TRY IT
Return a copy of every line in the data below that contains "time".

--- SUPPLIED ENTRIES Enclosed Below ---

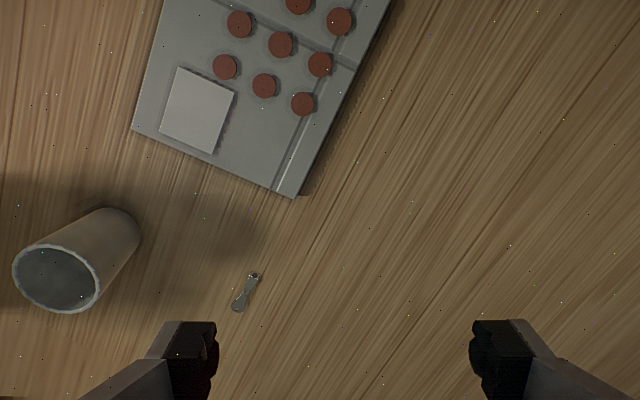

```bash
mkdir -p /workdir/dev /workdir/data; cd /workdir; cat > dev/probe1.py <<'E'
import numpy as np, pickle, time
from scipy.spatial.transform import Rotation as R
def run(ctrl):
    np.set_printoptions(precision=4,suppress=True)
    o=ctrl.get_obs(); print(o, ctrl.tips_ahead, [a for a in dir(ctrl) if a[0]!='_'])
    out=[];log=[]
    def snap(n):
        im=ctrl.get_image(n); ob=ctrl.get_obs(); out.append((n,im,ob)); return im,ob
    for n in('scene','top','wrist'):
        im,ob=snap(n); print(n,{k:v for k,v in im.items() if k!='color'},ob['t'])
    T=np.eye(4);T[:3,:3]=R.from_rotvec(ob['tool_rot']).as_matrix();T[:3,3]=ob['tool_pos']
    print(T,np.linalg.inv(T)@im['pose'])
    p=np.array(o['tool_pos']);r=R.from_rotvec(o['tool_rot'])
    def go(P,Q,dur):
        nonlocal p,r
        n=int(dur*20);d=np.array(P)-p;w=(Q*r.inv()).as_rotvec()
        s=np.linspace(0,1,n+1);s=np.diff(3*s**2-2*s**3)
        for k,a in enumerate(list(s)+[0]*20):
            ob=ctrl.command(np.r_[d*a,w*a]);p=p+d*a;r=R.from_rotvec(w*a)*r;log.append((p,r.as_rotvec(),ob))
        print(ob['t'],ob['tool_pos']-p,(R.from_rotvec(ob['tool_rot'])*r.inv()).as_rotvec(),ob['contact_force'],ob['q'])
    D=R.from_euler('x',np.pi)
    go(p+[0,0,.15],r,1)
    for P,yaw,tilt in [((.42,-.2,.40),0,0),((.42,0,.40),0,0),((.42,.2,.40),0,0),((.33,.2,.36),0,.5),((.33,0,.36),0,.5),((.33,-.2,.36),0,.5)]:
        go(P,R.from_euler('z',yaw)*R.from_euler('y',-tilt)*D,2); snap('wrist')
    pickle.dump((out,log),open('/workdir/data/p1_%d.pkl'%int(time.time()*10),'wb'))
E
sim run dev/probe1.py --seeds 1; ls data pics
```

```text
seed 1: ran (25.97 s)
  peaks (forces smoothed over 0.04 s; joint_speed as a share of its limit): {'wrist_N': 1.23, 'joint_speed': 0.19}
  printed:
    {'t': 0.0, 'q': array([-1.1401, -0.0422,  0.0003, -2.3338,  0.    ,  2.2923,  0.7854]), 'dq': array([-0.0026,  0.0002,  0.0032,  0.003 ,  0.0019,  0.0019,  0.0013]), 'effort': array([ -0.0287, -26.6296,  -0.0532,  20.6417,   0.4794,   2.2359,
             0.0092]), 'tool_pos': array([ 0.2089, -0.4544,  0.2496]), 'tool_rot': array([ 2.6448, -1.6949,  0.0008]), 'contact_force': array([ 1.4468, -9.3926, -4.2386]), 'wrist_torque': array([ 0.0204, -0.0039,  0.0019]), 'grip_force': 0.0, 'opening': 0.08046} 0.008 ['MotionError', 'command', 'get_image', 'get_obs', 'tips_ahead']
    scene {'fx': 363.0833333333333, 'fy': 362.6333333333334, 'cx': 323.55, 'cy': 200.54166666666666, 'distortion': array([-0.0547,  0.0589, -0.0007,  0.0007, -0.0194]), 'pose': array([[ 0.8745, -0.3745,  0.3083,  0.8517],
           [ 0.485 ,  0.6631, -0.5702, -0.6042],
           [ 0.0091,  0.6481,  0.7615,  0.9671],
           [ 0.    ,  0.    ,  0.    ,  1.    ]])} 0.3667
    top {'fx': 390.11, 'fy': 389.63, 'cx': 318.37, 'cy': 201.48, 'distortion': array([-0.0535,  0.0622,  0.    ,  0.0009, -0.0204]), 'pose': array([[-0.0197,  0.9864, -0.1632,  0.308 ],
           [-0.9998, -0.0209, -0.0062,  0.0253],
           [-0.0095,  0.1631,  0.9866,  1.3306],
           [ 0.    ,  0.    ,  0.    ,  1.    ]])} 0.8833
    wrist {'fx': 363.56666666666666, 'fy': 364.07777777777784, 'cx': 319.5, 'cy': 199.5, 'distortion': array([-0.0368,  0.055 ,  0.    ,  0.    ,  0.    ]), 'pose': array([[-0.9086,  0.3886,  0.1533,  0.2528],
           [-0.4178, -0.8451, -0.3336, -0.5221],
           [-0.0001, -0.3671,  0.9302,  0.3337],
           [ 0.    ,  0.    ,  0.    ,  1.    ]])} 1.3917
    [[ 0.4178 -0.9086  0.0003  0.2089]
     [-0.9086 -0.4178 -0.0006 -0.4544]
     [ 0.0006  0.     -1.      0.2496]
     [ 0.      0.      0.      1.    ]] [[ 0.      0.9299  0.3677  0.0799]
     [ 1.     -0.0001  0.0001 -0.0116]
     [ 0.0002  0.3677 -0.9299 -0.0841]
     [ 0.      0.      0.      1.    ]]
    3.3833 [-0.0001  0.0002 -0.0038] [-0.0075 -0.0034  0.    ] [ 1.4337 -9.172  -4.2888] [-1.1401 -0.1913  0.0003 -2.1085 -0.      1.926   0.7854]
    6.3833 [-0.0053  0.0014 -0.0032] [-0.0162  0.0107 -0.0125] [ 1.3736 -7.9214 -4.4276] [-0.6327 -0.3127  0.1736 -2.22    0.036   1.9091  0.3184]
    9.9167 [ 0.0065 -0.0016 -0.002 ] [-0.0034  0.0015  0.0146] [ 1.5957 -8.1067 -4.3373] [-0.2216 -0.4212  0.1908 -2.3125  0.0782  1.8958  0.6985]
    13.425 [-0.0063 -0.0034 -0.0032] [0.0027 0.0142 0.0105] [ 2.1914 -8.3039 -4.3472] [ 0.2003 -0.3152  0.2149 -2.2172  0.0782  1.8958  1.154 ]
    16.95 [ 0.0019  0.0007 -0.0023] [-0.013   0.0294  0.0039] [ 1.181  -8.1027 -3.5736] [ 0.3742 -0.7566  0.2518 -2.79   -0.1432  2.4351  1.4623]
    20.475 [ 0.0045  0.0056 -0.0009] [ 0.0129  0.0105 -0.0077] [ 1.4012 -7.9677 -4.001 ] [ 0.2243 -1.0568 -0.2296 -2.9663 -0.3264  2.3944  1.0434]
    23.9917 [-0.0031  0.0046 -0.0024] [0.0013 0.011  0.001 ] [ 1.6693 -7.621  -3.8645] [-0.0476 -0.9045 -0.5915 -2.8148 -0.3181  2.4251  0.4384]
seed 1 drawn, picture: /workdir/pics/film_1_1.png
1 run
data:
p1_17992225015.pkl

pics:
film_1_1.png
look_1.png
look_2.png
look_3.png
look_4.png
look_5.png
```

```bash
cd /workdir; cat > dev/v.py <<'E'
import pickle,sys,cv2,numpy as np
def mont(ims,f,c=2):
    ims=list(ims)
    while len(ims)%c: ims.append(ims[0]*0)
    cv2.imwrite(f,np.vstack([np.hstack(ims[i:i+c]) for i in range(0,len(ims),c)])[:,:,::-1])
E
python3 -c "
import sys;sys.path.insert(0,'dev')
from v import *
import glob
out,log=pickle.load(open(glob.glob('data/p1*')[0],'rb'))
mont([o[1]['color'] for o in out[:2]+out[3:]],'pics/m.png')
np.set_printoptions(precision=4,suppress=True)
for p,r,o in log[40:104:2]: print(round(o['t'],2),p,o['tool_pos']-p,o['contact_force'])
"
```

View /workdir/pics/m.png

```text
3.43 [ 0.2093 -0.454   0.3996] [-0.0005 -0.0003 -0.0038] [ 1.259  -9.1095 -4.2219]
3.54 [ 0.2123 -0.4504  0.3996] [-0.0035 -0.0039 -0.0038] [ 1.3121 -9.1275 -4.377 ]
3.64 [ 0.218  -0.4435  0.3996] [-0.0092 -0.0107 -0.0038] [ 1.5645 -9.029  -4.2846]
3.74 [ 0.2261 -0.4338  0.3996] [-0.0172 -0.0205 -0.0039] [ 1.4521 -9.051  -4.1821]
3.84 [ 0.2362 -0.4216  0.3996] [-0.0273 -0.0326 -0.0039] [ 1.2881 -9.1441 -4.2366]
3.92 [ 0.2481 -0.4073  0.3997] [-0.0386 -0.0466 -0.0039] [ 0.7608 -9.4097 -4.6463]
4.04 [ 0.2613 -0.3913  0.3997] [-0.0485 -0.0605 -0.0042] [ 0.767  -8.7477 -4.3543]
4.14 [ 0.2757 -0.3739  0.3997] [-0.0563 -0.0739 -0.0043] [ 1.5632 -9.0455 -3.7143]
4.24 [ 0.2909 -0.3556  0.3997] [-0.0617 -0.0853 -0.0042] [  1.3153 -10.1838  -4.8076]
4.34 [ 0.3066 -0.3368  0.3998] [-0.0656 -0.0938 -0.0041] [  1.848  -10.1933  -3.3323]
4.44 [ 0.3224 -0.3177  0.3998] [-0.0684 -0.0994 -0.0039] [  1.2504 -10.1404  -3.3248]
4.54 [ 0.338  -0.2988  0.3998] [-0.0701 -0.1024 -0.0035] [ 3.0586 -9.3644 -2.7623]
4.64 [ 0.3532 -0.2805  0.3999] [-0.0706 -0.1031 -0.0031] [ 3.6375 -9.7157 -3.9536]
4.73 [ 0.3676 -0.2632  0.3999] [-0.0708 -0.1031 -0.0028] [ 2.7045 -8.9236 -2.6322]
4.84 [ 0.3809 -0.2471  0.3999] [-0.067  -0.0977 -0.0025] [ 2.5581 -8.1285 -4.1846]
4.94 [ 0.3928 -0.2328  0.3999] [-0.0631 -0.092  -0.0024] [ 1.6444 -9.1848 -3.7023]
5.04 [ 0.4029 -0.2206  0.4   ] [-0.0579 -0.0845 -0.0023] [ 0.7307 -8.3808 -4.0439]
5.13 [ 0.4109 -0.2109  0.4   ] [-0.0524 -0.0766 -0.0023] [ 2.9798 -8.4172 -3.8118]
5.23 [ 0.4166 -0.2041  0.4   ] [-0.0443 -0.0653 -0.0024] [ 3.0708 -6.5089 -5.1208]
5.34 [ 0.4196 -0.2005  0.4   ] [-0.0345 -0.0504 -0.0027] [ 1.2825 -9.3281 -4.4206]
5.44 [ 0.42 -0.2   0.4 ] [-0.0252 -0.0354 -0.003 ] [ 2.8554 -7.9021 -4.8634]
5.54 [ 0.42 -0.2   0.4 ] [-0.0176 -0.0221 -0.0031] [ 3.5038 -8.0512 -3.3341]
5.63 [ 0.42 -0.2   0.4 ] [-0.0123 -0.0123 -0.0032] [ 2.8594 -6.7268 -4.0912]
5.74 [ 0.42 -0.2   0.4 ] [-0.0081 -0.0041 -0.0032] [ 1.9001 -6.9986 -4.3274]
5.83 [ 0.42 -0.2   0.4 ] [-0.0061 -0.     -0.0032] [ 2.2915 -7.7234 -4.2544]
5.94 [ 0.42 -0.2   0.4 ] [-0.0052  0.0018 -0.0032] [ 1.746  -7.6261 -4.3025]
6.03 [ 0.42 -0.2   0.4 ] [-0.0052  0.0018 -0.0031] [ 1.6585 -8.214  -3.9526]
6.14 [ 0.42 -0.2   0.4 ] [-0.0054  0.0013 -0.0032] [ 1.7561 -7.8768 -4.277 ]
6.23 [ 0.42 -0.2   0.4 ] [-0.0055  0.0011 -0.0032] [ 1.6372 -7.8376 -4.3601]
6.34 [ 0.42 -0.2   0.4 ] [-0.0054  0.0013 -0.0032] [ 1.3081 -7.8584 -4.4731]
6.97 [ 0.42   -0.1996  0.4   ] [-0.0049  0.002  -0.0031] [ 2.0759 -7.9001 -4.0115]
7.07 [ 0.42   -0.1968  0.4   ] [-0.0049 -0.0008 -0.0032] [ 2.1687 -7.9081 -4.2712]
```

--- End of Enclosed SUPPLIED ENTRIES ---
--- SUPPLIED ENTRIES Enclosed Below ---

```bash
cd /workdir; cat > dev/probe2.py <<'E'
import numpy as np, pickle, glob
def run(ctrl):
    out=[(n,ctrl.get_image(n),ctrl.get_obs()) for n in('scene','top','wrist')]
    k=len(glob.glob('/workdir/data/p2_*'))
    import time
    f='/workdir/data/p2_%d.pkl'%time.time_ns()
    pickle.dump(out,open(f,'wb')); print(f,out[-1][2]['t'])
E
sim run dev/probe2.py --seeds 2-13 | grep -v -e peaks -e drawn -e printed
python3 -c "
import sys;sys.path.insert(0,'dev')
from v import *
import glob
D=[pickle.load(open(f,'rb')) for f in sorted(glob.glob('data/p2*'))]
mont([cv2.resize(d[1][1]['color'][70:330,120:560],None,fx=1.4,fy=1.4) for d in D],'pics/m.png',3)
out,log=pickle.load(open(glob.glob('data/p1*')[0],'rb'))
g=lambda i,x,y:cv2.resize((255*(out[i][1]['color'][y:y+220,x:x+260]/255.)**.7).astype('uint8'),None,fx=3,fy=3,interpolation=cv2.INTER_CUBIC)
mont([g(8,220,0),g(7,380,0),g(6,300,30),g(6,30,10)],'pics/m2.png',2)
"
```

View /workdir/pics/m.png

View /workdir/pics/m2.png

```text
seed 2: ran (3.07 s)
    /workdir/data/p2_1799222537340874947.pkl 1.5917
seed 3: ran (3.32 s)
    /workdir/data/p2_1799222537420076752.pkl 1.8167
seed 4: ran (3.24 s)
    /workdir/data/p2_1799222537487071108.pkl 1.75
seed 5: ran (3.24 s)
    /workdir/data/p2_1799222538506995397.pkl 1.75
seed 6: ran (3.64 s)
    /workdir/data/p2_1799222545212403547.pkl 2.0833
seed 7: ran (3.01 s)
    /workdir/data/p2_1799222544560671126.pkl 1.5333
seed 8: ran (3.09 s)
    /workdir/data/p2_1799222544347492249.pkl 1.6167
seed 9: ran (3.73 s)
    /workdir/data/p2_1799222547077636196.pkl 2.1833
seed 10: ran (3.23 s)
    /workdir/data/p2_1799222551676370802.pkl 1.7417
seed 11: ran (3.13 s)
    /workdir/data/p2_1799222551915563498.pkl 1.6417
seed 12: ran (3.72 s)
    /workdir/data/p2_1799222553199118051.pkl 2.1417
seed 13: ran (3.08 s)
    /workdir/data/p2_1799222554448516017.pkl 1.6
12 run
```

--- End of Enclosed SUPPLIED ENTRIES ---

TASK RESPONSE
import numpy as np, pickle, time
    pickle.dump((out,log),open('/workdir/data/p1_%d.pkl'%int(time.time()*10),'wb'))
    import time
    f='/workdir/data/p2_%d.pkl'%time.time_ns()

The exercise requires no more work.